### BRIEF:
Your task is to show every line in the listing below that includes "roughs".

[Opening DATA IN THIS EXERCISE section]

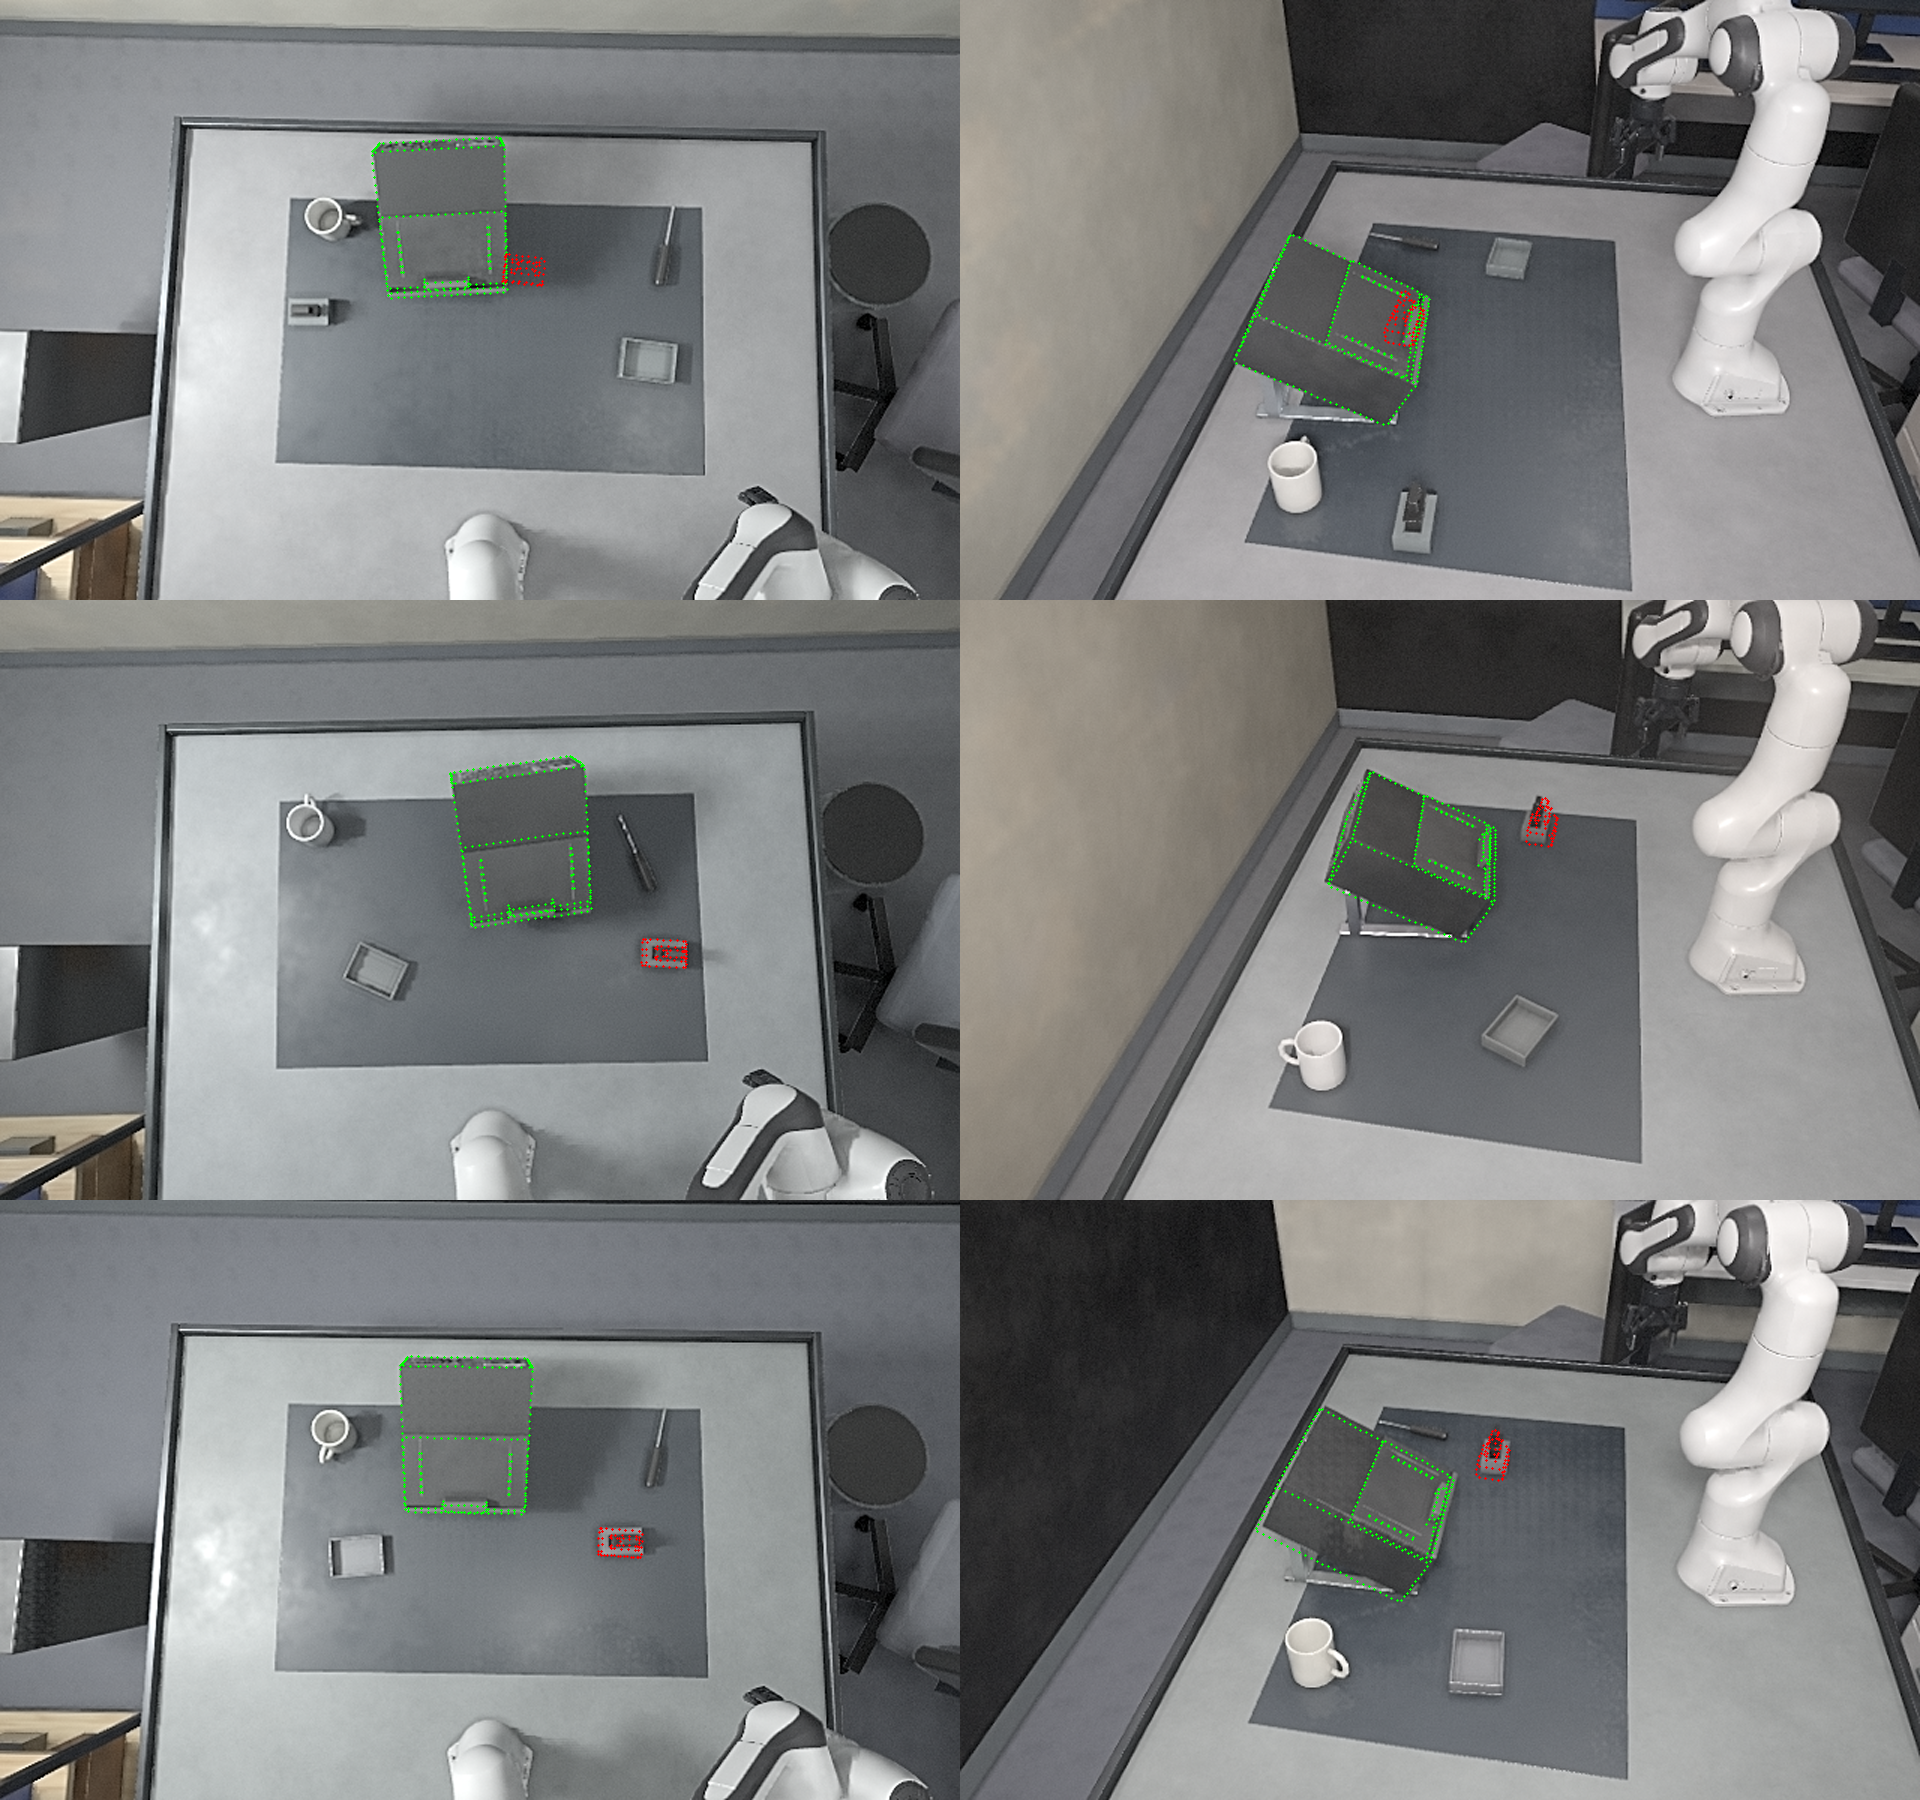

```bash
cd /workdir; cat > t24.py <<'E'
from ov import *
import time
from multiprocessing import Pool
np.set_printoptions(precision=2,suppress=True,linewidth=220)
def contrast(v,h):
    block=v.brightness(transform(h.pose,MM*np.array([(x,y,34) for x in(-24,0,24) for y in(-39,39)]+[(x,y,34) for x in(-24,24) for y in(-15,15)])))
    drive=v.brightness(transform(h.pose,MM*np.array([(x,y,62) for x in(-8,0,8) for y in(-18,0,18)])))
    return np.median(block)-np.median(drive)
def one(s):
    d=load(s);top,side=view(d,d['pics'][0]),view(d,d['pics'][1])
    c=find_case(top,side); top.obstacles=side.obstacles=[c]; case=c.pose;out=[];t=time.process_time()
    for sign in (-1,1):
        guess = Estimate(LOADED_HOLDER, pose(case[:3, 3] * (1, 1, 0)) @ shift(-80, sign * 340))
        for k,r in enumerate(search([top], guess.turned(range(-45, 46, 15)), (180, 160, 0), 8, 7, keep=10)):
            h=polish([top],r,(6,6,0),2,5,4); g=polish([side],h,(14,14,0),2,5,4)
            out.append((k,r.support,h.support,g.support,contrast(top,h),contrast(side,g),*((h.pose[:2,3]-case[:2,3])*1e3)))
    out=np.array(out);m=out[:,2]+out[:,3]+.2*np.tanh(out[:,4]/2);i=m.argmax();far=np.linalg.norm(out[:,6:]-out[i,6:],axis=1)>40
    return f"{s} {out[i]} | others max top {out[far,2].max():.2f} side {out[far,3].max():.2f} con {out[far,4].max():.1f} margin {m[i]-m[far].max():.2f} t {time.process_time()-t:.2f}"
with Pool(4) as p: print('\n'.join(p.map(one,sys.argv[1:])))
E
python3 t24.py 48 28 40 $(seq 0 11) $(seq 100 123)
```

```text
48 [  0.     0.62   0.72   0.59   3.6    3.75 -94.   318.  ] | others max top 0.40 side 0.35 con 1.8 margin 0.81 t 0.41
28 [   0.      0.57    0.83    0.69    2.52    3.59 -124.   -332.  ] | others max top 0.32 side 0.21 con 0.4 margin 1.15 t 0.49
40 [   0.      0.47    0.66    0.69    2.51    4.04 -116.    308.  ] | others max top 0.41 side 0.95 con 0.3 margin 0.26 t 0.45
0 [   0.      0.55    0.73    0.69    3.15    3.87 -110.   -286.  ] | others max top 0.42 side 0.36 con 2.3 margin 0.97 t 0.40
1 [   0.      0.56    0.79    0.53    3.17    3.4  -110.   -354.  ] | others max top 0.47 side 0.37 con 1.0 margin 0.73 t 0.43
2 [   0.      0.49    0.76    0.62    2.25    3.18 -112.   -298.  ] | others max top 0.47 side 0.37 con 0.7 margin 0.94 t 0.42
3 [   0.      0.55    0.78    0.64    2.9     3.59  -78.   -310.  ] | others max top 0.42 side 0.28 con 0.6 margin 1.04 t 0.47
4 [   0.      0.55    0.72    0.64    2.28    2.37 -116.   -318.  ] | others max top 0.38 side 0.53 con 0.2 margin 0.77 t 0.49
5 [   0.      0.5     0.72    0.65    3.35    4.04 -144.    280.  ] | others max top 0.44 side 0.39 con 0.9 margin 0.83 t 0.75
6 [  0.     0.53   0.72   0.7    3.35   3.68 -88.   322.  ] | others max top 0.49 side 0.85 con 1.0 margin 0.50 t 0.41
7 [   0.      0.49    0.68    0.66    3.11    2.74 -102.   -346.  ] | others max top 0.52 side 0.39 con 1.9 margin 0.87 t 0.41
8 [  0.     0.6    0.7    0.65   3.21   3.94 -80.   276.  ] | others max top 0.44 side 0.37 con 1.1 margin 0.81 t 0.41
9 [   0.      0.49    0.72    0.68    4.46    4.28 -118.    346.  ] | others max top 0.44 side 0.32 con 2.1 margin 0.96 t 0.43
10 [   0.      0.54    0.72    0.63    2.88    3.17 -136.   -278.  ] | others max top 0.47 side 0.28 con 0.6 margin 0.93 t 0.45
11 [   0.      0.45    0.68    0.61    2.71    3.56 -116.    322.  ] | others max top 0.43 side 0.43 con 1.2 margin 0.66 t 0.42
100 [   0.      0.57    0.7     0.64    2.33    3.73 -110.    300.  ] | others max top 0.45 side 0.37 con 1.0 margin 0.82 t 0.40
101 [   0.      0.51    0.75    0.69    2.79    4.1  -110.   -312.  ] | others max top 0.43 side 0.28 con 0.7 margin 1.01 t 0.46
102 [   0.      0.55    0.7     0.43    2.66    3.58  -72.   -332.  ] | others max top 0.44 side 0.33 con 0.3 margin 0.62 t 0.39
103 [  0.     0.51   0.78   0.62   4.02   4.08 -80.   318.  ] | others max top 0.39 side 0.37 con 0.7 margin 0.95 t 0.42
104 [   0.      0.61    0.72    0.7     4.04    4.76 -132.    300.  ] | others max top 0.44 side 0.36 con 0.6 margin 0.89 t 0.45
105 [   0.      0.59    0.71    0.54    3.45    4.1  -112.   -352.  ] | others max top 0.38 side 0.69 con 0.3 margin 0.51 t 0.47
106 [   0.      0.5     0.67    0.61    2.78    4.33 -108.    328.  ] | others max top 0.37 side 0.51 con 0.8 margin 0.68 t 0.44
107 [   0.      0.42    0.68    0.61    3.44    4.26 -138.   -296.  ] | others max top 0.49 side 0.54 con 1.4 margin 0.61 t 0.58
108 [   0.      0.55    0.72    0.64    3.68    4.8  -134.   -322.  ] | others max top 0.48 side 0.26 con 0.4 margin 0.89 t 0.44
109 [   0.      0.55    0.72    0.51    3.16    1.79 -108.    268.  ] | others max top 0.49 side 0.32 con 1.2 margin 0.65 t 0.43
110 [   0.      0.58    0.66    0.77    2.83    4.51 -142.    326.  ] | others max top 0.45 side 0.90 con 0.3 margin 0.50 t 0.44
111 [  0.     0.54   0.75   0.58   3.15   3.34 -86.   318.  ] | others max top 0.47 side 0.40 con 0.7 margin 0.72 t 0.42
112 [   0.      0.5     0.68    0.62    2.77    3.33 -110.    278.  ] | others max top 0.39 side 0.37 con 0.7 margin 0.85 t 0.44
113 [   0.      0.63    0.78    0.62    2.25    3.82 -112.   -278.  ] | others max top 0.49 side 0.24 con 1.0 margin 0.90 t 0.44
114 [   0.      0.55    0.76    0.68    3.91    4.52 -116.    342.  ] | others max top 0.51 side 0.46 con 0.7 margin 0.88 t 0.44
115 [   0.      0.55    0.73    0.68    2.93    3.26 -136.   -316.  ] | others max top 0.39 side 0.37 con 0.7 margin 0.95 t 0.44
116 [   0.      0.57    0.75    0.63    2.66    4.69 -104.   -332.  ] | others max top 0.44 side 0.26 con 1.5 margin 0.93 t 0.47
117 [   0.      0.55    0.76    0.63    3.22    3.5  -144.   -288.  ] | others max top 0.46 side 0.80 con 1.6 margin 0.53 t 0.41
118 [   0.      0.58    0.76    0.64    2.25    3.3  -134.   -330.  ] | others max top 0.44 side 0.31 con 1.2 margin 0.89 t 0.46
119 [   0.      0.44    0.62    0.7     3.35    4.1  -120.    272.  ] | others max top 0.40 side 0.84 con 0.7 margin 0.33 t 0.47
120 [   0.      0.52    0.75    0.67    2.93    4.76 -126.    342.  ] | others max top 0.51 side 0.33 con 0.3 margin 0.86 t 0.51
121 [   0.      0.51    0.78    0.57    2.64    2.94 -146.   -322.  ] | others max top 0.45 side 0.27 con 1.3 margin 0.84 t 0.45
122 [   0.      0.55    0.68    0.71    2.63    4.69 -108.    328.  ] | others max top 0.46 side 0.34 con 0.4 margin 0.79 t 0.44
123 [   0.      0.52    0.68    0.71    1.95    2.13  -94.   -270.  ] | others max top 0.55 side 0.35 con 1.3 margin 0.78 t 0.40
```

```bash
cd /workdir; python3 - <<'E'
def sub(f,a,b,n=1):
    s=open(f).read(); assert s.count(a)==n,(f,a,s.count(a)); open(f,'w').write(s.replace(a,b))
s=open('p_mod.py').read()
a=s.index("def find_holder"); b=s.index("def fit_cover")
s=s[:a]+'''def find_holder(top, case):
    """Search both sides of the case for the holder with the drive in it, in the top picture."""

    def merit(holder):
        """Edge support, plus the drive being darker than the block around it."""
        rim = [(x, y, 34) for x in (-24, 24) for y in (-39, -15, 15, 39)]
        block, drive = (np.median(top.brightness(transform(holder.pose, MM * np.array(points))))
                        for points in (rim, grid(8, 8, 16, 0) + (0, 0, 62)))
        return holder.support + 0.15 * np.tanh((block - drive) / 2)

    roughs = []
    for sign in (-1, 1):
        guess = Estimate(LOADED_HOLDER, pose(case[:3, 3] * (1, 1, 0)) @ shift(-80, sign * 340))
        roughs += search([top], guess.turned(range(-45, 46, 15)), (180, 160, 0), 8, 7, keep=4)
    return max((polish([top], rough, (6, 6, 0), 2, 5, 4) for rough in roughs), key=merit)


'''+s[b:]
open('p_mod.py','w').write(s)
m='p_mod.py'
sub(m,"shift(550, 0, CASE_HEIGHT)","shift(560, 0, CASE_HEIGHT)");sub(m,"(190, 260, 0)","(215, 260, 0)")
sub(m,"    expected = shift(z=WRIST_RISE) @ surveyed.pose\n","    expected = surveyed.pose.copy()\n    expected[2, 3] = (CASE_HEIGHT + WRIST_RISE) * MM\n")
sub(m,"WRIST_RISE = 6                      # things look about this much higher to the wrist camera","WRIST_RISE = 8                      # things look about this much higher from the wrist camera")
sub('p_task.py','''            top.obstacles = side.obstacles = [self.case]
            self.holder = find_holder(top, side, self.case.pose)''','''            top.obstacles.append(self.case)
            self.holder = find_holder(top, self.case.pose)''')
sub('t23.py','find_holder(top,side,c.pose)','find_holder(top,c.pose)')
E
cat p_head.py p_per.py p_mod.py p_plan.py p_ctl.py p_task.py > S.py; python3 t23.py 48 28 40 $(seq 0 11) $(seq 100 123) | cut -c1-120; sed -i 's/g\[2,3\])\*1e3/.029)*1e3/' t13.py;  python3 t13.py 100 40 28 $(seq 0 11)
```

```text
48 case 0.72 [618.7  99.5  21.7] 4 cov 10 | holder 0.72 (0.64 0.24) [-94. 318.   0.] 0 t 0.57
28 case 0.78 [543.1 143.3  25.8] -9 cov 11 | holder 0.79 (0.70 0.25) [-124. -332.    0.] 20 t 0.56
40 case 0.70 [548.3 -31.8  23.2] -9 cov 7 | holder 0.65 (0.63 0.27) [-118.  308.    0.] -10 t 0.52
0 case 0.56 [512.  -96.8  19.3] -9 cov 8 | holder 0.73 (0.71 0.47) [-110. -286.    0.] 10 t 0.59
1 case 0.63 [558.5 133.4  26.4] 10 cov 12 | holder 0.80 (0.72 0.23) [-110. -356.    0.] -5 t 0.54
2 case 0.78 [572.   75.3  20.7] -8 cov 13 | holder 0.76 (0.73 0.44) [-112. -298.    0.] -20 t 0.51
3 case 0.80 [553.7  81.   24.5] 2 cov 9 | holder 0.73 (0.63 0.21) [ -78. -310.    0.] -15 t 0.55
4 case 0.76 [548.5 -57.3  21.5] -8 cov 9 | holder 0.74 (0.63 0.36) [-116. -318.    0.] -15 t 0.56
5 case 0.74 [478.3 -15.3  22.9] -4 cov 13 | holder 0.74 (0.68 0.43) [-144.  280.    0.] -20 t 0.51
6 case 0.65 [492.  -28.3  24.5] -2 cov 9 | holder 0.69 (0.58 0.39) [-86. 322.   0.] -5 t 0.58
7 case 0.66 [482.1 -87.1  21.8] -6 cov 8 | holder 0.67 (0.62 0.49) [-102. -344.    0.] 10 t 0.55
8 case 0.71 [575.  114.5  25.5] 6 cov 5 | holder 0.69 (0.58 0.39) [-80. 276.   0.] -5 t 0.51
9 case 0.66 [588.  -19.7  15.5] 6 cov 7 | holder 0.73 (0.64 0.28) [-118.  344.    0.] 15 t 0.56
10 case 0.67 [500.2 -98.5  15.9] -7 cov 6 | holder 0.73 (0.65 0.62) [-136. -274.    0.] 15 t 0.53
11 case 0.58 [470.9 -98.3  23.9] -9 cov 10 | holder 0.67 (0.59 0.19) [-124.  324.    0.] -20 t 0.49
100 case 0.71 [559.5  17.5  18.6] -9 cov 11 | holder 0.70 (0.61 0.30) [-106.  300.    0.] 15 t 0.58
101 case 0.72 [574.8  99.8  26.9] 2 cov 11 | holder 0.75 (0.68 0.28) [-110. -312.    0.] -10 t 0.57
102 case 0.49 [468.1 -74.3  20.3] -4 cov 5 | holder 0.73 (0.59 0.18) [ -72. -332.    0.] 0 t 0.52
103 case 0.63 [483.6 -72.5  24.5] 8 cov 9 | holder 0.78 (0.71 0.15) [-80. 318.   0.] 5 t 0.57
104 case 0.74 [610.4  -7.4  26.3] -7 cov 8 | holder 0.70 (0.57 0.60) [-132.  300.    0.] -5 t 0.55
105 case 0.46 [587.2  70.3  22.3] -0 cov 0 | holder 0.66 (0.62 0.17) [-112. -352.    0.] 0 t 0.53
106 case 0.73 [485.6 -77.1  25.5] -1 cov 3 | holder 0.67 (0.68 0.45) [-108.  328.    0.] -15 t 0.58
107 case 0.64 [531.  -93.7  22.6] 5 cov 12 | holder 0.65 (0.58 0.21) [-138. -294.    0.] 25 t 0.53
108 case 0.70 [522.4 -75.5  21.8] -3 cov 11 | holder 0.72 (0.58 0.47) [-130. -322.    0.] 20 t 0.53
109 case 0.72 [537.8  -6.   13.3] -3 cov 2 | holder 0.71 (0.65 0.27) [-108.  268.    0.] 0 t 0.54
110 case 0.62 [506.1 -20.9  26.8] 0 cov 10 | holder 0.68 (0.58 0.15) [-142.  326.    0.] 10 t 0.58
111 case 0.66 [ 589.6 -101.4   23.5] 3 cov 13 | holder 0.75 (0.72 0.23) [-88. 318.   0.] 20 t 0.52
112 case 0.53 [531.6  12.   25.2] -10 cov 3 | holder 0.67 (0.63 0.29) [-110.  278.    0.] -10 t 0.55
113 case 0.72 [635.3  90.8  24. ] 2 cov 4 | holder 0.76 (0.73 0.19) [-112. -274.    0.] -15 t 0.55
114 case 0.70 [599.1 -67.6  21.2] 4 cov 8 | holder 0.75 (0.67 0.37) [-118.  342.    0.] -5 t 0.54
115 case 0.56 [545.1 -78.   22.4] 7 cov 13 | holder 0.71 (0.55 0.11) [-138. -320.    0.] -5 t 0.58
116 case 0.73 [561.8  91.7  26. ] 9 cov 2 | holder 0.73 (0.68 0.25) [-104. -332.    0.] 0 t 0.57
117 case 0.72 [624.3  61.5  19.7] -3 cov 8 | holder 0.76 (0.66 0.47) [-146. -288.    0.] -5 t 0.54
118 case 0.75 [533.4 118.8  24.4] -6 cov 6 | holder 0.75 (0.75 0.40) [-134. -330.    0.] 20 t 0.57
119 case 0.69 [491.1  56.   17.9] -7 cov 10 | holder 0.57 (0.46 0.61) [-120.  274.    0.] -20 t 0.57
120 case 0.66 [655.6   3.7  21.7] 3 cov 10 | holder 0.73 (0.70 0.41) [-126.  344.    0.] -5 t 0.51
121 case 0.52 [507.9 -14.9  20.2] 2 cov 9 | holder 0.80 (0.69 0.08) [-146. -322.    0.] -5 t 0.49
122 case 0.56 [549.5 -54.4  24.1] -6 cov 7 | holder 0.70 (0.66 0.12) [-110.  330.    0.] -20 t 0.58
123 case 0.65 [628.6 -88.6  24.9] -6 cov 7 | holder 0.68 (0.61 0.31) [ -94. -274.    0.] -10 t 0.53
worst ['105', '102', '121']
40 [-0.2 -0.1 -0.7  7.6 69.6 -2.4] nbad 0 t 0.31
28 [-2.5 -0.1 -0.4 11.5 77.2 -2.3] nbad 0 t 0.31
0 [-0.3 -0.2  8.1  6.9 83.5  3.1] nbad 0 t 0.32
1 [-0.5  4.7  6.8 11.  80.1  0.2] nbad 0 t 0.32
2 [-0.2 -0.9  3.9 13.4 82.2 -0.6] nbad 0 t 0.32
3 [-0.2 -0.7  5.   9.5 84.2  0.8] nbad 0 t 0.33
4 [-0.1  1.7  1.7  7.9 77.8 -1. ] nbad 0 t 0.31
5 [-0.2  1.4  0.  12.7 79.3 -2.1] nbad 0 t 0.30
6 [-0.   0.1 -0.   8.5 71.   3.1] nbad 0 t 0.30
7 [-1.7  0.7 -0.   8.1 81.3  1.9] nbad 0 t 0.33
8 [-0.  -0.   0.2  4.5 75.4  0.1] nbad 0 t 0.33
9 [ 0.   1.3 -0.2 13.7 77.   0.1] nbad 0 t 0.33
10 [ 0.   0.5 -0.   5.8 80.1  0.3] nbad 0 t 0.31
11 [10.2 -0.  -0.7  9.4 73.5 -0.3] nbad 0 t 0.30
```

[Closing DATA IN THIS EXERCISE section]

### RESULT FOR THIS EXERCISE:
    roughs = []
        roughs += search([top], guess.turned(range(-45, 46, 15)), (180, 160, 0), 8, 7, keep=4)
    return max((polish([top], rough, (6, 6, 0), 2, 5, 4) for rough in roughs), key=merit)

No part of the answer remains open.